Now I had heard the subject preached upon for a quarter of a century and I could not see that such was improving the situation materially. But five years work with the children of a certain community have shown me that a few things can be accomplished through a carefully planned exercise to place really speakable words in place of the unspeakable ones. The plan I devised and which has since been modified in certain ways is this: With first and second grade children I usually begin with a blackboard poster of a large tool box. There are simple tools placed about it in such a manner that they are easily distinguishable. The impossibility of doing good carpenter work without tools is discussed and the line of thought leads to the fact that words are the tools of communication. Since the carpenter cannot use a screw driver for a wood chisel, nor a draw knife for a plane with success, neither can men and women or boys and girls say just what they think or wish to say without the words that correctly express the opinions they hold.

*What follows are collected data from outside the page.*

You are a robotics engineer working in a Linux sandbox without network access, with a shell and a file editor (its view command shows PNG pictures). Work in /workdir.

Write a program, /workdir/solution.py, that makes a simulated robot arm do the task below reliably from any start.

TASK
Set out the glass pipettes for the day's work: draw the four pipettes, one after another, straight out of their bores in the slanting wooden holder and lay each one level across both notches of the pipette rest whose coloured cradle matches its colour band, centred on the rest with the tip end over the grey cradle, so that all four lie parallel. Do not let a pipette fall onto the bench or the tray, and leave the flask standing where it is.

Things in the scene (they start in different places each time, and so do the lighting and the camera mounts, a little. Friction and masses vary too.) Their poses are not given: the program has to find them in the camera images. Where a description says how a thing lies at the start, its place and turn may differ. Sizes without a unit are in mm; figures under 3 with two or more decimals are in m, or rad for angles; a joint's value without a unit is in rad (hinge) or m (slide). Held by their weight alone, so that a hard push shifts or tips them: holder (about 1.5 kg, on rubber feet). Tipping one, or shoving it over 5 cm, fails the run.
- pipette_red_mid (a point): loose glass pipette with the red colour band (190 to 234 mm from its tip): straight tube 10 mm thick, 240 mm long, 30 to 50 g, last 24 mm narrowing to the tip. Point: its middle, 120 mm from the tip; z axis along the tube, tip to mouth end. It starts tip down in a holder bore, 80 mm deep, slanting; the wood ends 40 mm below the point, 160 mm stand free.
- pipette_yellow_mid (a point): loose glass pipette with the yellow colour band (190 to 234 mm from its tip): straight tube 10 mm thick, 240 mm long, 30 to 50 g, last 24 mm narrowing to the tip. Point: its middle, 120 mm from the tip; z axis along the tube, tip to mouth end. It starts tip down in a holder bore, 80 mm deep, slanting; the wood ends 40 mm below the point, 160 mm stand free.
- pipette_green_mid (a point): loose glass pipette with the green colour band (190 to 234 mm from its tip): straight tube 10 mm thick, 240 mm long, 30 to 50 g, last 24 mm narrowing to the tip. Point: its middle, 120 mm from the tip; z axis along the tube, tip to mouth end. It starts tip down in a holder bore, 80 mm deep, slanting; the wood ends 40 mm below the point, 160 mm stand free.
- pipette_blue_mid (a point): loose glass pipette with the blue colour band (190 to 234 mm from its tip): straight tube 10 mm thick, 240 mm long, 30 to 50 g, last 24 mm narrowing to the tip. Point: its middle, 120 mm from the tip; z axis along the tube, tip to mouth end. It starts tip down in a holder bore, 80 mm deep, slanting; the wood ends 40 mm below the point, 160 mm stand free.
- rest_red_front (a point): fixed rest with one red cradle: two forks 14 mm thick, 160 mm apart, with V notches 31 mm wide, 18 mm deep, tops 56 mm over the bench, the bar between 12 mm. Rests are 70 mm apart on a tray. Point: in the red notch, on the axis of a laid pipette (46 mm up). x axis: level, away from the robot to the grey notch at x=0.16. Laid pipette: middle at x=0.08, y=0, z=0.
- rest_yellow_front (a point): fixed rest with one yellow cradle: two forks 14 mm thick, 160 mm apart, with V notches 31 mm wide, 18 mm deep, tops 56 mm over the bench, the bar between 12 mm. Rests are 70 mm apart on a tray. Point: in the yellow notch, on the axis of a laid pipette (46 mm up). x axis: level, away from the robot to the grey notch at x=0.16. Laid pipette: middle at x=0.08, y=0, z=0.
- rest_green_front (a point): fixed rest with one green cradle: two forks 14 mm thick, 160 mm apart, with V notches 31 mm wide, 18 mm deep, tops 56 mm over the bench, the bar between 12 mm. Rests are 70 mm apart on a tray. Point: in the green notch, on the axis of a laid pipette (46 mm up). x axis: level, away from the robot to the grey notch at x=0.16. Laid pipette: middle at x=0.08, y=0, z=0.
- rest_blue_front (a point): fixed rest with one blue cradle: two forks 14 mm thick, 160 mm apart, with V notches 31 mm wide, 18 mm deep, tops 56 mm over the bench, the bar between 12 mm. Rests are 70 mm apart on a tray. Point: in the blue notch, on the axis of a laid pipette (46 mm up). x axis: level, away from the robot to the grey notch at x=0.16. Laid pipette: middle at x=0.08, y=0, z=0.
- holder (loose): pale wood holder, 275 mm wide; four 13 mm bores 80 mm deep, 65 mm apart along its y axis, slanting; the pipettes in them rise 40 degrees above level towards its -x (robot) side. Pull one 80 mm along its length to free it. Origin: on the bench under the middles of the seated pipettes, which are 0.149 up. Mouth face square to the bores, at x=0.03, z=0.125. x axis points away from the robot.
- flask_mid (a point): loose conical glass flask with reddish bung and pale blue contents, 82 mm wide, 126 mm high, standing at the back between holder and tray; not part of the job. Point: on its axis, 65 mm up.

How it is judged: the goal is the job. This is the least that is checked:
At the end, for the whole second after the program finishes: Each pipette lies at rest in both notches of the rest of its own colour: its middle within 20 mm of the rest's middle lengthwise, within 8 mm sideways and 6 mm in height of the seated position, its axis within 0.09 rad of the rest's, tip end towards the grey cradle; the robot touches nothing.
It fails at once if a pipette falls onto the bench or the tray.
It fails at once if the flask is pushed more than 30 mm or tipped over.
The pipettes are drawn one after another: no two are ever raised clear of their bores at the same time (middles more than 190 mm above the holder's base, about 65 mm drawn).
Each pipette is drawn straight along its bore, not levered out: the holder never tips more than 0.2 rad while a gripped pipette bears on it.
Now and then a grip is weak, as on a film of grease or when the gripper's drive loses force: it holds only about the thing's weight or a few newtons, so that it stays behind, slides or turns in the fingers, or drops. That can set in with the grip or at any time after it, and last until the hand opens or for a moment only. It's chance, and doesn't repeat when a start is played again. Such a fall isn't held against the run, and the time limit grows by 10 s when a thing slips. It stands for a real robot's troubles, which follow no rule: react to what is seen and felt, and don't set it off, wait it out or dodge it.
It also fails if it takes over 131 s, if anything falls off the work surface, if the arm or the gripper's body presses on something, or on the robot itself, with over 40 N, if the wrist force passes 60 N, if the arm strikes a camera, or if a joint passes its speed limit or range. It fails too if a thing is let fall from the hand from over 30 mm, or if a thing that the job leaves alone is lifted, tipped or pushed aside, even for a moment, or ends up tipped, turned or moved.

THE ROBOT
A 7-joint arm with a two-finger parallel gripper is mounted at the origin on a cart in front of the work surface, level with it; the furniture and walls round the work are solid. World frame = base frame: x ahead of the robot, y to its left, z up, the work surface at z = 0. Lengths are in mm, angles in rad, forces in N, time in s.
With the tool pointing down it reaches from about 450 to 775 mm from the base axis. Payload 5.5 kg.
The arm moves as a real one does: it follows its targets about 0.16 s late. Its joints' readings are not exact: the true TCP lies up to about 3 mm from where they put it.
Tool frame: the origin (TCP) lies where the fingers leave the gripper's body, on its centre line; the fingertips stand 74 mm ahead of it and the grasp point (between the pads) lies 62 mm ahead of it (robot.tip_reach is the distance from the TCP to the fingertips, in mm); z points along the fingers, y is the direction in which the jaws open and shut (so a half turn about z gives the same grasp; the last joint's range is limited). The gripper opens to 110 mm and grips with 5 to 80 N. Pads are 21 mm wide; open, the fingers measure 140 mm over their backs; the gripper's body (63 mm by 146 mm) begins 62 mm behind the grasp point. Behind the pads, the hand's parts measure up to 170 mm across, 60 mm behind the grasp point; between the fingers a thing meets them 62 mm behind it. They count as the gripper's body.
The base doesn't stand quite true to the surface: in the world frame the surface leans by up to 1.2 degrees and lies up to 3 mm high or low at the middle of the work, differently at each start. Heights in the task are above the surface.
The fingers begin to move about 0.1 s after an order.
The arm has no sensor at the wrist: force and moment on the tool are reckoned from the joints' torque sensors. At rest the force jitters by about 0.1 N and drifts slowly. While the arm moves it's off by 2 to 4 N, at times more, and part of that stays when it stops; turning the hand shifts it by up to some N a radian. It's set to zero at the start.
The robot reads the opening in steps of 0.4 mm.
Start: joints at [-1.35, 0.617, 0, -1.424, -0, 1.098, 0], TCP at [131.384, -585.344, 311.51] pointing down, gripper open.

Since action is to children a most enjoyable thing, whether it be physical or mental, I usually give verbs first but I do not in any case state that they are verbs. A child loves to use a word that sounds important and to use it correctly. Nor is he apt to be self-important with it.

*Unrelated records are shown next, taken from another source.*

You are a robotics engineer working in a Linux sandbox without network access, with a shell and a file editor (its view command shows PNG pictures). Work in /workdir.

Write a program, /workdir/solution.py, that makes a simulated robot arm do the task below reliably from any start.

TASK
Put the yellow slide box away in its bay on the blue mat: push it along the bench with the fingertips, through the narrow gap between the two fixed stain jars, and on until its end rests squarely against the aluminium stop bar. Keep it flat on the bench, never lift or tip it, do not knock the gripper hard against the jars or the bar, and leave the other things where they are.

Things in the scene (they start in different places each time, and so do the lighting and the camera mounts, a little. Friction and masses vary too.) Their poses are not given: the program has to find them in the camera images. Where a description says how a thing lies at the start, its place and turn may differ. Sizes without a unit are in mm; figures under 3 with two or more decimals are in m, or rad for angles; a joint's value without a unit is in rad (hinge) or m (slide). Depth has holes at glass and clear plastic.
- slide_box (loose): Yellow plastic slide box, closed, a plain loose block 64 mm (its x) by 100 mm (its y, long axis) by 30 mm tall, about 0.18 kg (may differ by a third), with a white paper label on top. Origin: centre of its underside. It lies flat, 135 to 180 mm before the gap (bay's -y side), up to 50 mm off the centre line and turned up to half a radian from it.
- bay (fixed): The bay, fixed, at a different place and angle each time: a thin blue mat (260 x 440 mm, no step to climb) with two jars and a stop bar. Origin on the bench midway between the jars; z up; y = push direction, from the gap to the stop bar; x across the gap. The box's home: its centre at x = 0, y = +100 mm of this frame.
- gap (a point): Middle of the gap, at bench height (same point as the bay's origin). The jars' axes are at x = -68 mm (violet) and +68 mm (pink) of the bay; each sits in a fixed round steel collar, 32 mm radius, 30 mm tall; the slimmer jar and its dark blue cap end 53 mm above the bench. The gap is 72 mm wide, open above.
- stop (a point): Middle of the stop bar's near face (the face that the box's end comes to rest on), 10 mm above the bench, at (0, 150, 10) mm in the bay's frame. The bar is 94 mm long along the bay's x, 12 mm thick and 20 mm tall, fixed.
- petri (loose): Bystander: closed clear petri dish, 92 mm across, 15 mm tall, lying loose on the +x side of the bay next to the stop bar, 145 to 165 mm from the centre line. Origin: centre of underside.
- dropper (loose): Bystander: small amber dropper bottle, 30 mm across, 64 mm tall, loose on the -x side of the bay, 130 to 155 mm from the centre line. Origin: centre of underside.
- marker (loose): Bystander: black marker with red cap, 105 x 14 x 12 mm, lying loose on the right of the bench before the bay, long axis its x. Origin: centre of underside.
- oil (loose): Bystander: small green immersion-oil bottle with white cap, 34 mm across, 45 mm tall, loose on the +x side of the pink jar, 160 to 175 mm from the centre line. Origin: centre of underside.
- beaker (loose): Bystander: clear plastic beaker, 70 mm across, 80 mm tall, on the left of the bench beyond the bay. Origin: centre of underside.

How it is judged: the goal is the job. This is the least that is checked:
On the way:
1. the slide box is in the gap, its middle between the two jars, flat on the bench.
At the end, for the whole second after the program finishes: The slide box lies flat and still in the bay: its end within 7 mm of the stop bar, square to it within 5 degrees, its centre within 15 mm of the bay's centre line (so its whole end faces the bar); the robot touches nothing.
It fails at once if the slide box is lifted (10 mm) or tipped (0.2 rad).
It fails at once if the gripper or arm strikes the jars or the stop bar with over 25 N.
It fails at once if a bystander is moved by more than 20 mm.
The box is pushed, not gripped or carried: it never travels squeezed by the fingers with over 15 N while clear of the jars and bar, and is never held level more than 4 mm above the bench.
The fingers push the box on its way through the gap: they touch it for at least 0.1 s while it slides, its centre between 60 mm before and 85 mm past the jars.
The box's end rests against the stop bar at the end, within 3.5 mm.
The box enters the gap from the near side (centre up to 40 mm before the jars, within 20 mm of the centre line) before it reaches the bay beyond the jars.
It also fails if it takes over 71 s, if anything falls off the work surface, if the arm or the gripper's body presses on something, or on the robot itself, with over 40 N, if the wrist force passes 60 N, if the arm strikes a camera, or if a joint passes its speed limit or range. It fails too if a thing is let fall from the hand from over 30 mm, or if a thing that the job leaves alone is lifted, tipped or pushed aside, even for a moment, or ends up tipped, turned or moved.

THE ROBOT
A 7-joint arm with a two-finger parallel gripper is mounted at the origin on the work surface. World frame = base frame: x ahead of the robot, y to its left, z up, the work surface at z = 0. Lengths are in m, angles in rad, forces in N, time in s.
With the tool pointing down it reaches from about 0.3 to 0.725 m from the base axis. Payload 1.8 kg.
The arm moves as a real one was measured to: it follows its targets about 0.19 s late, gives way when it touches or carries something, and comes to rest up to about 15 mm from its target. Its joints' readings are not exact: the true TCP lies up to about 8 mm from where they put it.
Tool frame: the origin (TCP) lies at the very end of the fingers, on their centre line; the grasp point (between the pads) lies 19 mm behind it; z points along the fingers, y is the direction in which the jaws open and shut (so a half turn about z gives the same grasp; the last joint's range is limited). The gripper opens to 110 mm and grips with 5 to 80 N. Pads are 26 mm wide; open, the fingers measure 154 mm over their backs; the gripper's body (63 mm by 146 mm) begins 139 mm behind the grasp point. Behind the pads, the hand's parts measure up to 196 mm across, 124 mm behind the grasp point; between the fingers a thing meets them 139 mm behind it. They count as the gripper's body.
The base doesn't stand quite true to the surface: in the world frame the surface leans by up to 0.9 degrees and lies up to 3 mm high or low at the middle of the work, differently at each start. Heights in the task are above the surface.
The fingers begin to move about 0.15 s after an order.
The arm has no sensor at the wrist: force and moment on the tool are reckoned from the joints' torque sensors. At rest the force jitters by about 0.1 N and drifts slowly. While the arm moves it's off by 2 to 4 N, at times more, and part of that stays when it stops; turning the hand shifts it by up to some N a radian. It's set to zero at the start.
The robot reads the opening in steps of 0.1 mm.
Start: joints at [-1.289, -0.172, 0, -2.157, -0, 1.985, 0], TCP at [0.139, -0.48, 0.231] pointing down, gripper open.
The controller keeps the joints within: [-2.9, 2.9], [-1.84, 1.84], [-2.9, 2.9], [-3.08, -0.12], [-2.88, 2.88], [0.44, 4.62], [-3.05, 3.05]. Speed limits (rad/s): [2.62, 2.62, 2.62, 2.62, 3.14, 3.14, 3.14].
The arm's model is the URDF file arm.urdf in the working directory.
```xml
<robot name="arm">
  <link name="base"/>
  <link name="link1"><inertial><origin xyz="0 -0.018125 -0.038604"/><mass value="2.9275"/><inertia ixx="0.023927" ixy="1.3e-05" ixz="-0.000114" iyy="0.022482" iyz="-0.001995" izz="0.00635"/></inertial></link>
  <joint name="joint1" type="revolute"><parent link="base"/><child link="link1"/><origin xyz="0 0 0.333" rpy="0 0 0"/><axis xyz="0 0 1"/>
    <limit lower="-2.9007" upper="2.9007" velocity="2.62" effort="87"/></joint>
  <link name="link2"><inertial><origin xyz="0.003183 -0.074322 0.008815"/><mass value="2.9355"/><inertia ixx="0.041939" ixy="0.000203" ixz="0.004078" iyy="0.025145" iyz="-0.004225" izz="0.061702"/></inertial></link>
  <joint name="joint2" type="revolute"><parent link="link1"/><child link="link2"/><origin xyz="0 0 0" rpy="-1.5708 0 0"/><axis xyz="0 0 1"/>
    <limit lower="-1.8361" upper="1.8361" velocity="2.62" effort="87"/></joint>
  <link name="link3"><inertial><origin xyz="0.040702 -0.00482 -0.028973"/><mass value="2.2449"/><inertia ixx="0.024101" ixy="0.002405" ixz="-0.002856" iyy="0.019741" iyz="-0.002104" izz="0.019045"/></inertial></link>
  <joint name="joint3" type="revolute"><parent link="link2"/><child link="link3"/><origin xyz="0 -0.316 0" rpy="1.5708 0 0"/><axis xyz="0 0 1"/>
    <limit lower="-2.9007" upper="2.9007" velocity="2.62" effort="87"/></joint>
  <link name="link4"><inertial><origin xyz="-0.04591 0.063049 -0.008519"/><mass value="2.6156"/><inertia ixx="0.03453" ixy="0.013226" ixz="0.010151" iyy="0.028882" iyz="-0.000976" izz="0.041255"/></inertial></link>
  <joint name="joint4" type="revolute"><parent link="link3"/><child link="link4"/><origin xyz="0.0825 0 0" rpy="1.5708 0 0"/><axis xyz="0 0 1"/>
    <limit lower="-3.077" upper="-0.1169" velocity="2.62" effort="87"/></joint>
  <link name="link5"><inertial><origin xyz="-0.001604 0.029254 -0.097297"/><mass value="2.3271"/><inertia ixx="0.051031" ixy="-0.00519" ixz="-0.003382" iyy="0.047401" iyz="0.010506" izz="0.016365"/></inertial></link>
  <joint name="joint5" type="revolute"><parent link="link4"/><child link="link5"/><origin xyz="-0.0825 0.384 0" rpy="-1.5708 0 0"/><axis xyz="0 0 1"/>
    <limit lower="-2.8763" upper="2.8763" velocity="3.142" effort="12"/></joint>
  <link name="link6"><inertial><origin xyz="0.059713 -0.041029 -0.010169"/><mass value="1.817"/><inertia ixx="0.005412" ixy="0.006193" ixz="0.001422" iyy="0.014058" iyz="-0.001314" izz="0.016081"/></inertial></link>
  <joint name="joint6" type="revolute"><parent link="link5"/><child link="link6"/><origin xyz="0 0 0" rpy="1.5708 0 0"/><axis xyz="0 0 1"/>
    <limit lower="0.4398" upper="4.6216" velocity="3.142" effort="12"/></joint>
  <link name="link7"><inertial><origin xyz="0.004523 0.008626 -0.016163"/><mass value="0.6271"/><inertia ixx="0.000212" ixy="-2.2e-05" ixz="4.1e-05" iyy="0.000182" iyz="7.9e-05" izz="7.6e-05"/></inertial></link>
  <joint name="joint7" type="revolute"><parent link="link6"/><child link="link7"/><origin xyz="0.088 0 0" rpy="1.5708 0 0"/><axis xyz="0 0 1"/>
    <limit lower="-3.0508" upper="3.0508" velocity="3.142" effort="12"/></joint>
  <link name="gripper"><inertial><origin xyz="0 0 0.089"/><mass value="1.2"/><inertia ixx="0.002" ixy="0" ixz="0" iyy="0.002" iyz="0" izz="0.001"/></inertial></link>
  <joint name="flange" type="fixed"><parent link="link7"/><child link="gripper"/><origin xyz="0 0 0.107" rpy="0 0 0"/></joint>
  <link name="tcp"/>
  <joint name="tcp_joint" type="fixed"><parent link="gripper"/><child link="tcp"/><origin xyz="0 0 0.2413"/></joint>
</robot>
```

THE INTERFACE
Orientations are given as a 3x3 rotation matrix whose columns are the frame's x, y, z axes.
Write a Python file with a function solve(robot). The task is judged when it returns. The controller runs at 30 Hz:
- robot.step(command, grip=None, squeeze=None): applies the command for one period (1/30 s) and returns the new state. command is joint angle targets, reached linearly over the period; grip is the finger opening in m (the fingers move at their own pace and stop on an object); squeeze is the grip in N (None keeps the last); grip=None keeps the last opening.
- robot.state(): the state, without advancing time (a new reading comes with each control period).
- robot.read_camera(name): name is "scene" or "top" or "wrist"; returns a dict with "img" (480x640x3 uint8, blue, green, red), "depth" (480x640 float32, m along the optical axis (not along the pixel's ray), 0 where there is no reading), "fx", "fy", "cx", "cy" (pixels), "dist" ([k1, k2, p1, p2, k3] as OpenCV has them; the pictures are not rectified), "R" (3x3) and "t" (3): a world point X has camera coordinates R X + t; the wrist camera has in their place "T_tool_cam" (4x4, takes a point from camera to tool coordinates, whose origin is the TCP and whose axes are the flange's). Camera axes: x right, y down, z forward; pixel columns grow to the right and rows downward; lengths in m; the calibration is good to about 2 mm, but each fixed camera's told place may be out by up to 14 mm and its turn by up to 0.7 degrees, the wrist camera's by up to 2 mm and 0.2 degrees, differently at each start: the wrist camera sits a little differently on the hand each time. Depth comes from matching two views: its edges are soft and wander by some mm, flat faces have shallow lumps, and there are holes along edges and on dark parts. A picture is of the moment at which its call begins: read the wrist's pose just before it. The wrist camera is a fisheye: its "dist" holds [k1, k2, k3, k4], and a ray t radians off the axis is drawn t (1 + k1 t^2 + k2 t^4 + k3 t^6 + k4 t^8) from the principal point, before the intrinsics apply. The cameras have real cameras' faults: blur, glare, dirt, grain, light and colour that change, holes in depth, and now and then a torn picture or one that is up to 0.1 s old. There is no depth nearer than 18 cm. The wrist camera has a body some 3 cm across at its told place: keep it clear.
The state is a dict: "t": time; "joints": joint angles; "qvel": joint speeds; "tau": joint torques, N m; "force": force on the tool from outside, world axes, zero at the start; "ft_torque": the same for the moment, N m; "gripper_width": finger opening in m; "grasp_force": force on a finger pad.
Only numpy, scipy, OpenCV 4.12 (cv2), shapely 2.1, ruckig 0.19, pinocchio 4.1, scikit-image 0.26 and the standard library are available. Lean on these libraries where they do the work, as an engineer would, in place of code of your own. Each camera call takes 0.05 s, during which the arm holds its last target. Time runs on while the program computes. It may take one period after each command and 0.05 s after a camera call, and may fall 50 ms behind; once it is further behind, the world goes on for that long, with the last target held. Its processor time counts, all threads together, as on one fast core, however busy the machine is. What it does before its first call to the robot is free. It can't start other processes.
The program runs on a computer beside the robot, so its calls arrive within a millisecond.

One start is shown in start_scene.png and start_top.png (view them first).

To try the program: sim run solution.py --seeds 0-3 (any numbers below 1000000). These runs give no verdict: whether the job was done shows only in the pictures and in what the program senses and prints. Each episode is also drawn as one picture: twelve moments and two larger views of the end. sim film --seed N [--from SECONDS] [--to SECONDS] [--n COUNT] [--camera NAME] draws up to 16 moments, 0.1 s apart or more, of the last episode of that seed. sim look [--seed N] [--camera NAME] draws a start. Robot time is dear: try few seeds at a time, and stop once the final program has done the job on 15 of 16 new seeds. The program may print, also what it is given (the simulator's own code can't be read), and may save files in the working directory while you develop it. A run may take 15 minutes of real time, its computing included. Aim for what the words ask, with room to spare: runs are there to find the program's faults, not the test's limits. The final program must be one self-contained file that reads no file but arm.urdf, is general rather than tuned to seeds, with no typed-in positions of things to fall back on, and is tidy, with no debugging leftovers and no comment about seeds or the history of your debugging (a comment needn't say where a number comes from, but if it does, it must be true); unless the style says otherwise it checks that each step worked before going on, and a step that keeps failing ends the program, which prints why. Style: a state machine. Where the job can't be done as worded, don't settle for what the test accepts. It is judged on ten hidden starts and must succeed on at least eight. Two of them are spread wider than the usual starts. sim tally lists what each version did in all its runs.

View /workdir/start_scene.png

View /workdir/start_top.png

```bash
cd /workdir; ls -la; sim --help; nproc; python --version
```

Because of childhood's natural curiosity I very often give the word "explain" first. I use it correctly in a sentence and then we think of things we might ask our parents to explain to us and have that project for home work, to have something explained. I usually follow up the very next day with a request that one or more children explained to the class just what he had a parent explain to him.

I follow this with such words as "permit" which I usually give to overcome the usual propensity to use incorrectly the word "let." Others given include “recognize," "construct," "respect," "assist," "repeat," "enjoy," "commend," "appreciate" and "expect." Others I select as I go along when I find the need for them.

Nouns or names of things I do not give the attention that I do the verbs unless something is being wrongly named. Childish curiosity usually leads to their knowing them rapidly enough. After a goodly supply of verbs have been added to the list some adjectives and adverbs may well be undertaken. If a class is inclined to say "by myself" I give the word “alone.”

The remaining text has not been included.